Ефрем перестал рассказывать и перевёл набрякшие глаза на лысого. Ему то и досаждало, что лысый едва ли не угадал. В книге написано было, что живы люди не заботой о себе, а любовью к другим. Хиляк же сказал: общественным благом.
Оно как-то сходилось.
— Живы чем? — Даже и вслух это не выговаривалось. Неприлично вроде. — Мол, любовью…
— Лю-бо-вью!?.. Не-ет, это не наша мораль! — потешались золотые очки. — Слушай, а кто это всё написал?
— Чего? — промычал Поддуев. Угибали его куда-то от сути в сторону.
— Ну, написал это всё — кто? Автор?.. Ну, там, вверху на первой странице посмотри.
А что было в фамилии?
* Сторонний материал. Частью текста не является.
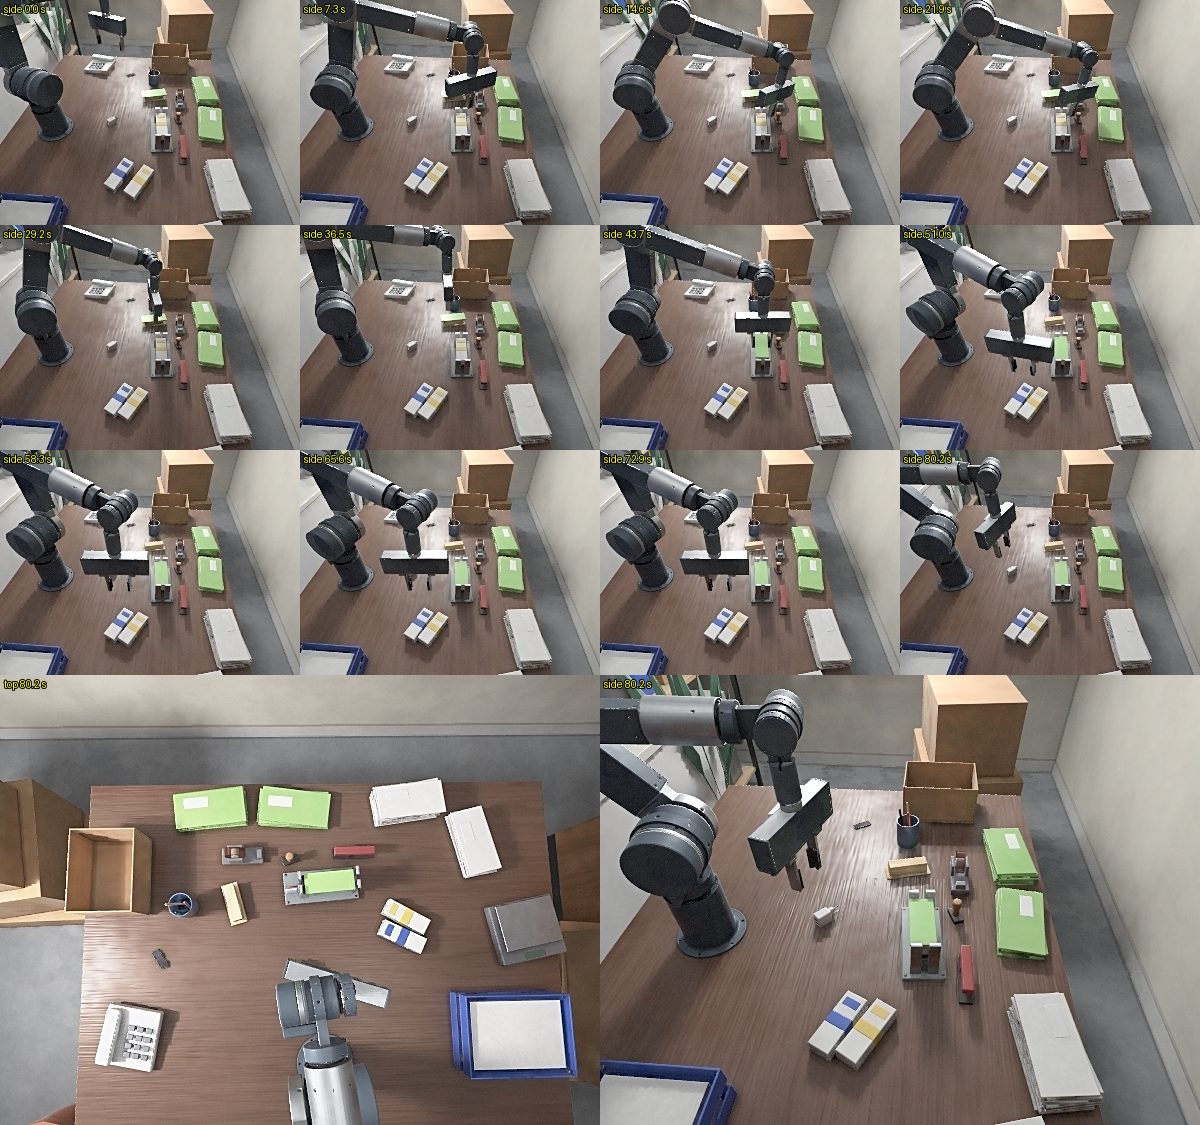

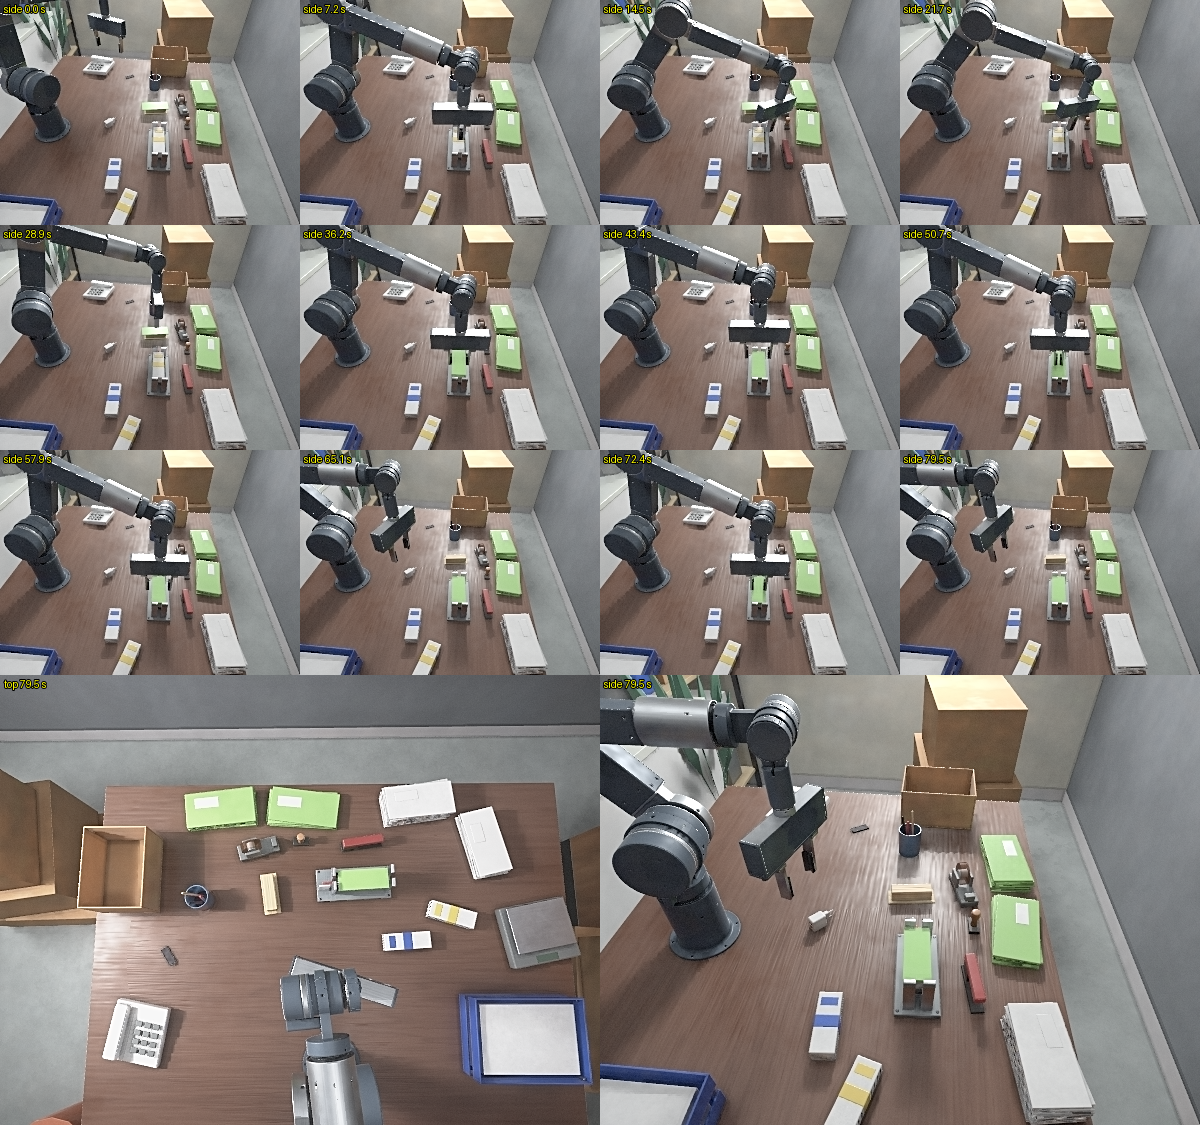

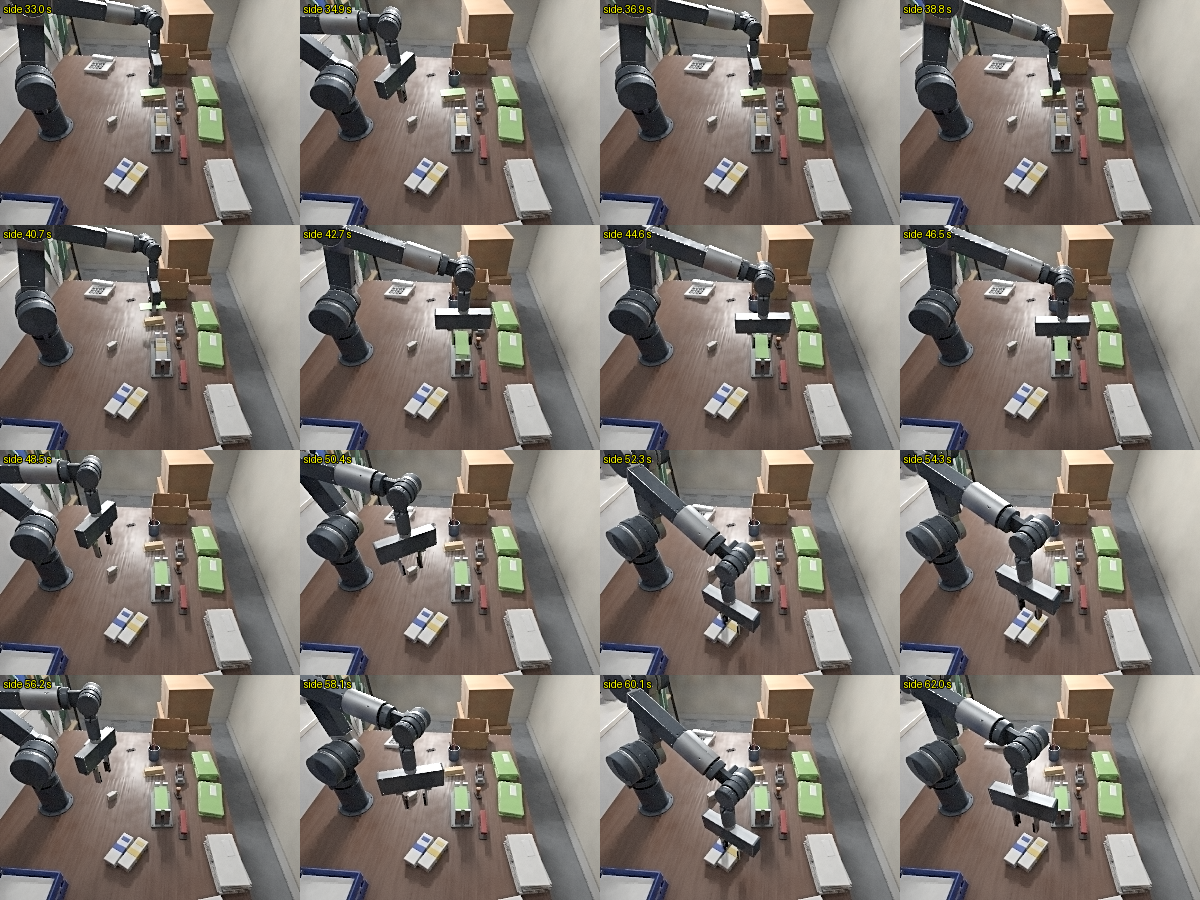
Что она имела к сути — к их болезням? к их жизни или смерти? Ефрем не имел привычки читать на книгах эту верхнюю фамилию, а если читал, то забывал тут же.
Теперь он всё же отлистнул первую страницу и прочёл вслух:
— Толстой.
— Н-не может быть! — запротестовал Русанов. — Учтите: Толстой писал только оптимистические и патриотические вещи, иначе б его не печатали. „Хлеб“. „Пётр Первый“. Он — трижды лауреат сталинской премии, да будет вам известно!
— Так это — не тот Толстой! — отозвался Дёмка из угла. — Это у нас — Лев Толстой.
— Ах, не то-от? — растянул Русанов с облегчением отчасти, а отчасти кривясь. — Ах, это другой… Это который — зеркало русской революции, рисовые котлетки?.. Так сю-сюкалка ваш Толстой! Он во многом, оч-чень во многом не разбирался. А злу надо противиться, паренёк, со злом надо бороться!
— И я так думаю, — глухо ответил Дёмка.